It is ironic, then, that Catholicism would have inspired so much more great art than Protestantism. Or perhaps not so ironic. An obsession with the transcendent, after all, has often characterized the artistic temperament, as has a peculiar morbidity. On the other side, the Church has always used art as a means to intoxicate and entrance the human spirit, to raise its vision from ordinary life to eternal life-in-death. And to direct it from the present to the past, which is also supposed to be the posthumous future.

           

One might defend Catholicism by arguing that it “affirms” one side of man, the “transcendent” side, the wonder-full side, the side that looks toward the universe and craves divinity and immortality, as well as the communal side, which goes together with the Catholic emphasis on tradition, ritual, memory, the past. In some sense, this may be true. Nonetheless, Catholicism remains, or tends to remain (depending on the social context), a religion of anti-individuality, non-presence—the non-present, the mythical past and post-deathly future—death-in-life and life-in-death, which as such is opposed to a society immersed in a dynamic and forward-looking present.

 

*

 

Religion and wonder.— I don’t understand the popular belief that religion encourages a state of wonder in the believer.

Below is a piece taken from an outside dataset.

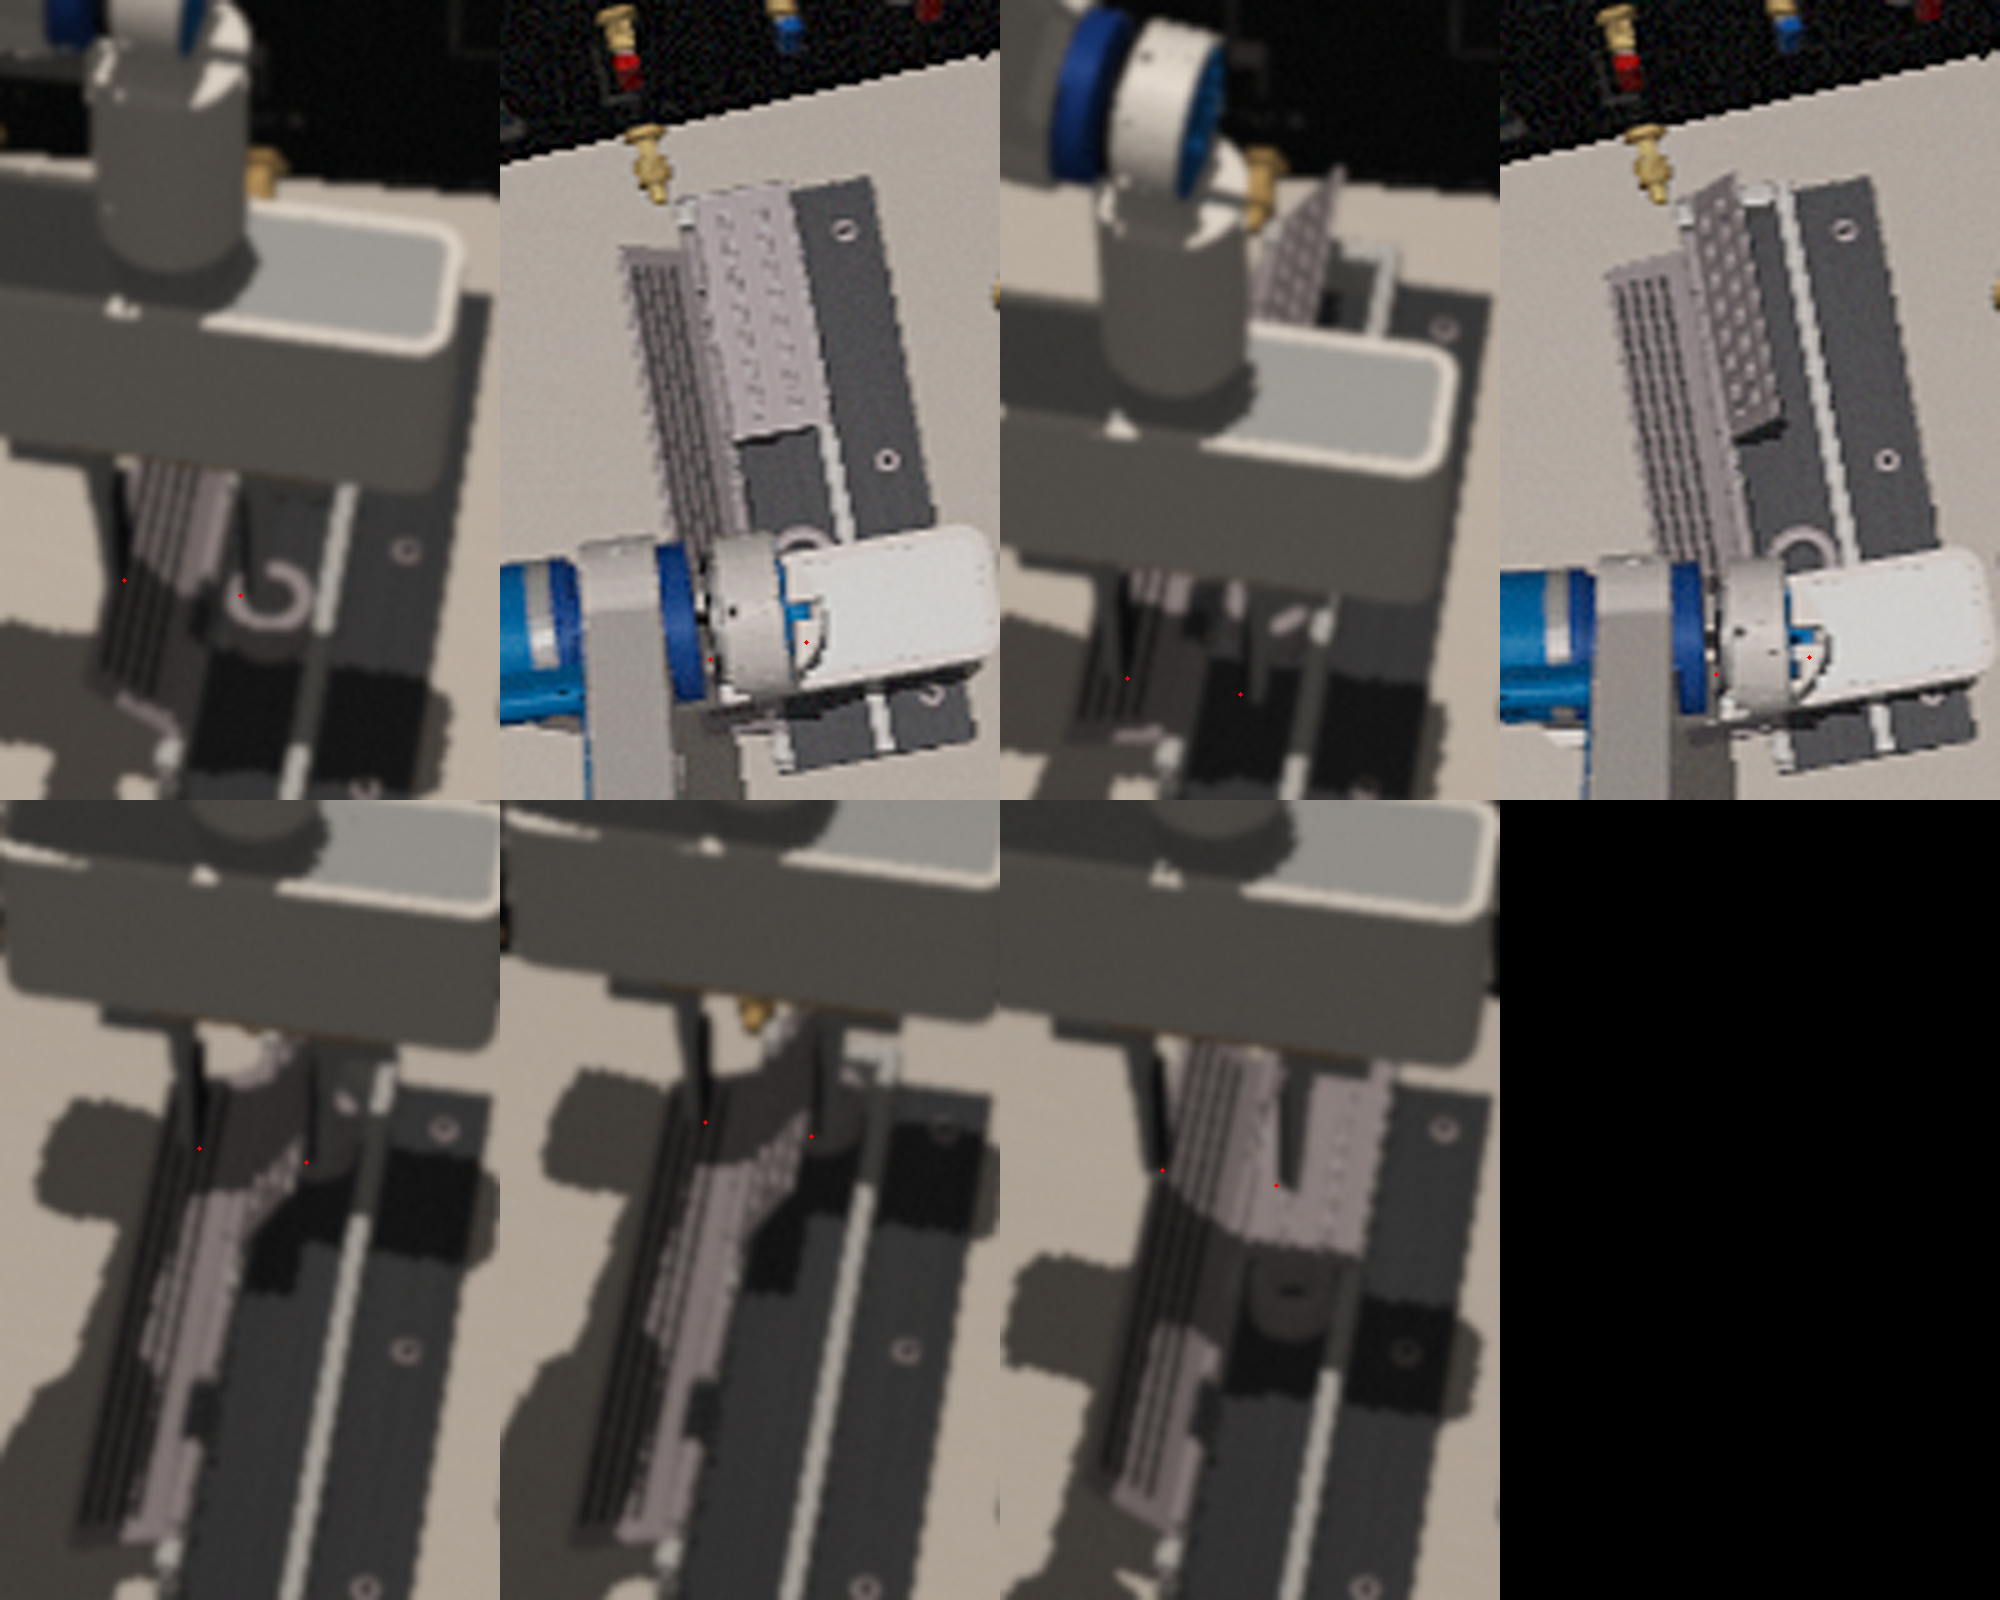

If I thought there were a God I would lose my wonder, or most of it. I’d think, “Oh well, an intelligent being designed all this, so it isn’t that amazing after all.” God himself would remain something of a mystery, but not a very exciting one. His status as an intelligent being would mean that he is just me, on a grander scale. My awe of him would be little more than glorified respect. Moreover, knowing that someone else understood the universe—that he had created the universe—would sap my wonder of grandeur. It would no longer implicitly glorify me, because I would know that I was absolutely inferior to someone. (Part of the excitement of feeling wonder is that it half-consciously places the wonderer on a pedestal in his own mind, as someone capable of a rarefied intellectual emotion. If he knows that his object of wonder has been intentionally designed, there is not an implicit contrast between him and an inferior brute force called “chance,” and so he cannot implicitly respect himself by virtue of this contrast.) My place in the cosmos would be demoted to that of a little being who was too insignificant to understand his Master: my awe would amount to the plea, “Tell me, please, Excellency, how you did all this! I’m exceedingly curious and very impressed.” In general, everything would be less miraculous than it really is: it would be explainable in terms of intelligence and design and other such mundane concepts.

 

*

 

Religion as a hypothesis.— Atheists may, after all, be wrong. God may be laughing at me even as I write this. “Ha!” he chuckles. “Guess where you’re going in sixty years!” But I laugh right back at him, “Even if you exist, we don’t need you! At this stage of history you’re an afterthought. We’re doing a fine job of understanding the world without having to invoke a Divine Paradox. Science has proven its power; religion has no arguments in its favor, being indeed by its nature opposed to the search for evidence. We might as well ignore it.”

 

*

 

Religion as a Platonic “Noble Lie.”— People sometimes say that religion is necessary to ground morality. Without it, anarchy would reign. People would have no reason to behave morally; everyone would be selfish, and life would be nasty, brutish, and short. –Now, in the strict sense of “morality”—as consisting of duties or imperatives (“It’s absolutely wrong to lie, wrong to kill,” not merely “bad”)—they’re right that morality cannot have a granite foundation without God or some such concept. Imperatives are half-meaningless if they don’t have some sort of categorical or metaphysical necessity. (The only two alternatives to God as a solid foundation of morality are Kant’s categorical imperative and the idea that morality consists of “objective truths” about the world, but they fail for reasons I won’t go into.) Without such necessity, it makes perfect rational sense for moral imperatives to be debated endlessly and qualified and modified so much that in the end morality deteriorates into a morass of conflicting intuitions and over-subtle arguments of the kind that fill thousands of volumes of philosophical literature. So we do need God, or something similarly compelling, in order for there to be obvious, absolutely binding, true moral imperatives. But we don’t need him for social order. Only someone with no knowledge of anthropology could think otherwise. There are such things as communal sanctions on actions, communal rewards and punishments. Do you really think most people are so desperate for God’s approval that they live morally only for his sake? Do you think that if, by some miracle, Americans suddenly acquired the capacity for reason and realized they shouldn’t believe in God, they would all start dancing around the streets vandalizing and murdering and—sin of all sins!—having sex? I think not. Most people care infinitely less about abstract metaphysical concepts than social approval. They’ll always basically pay heed to social norms, if only because they don’t want to spend their lives in literal or metaphorical solitary confinement.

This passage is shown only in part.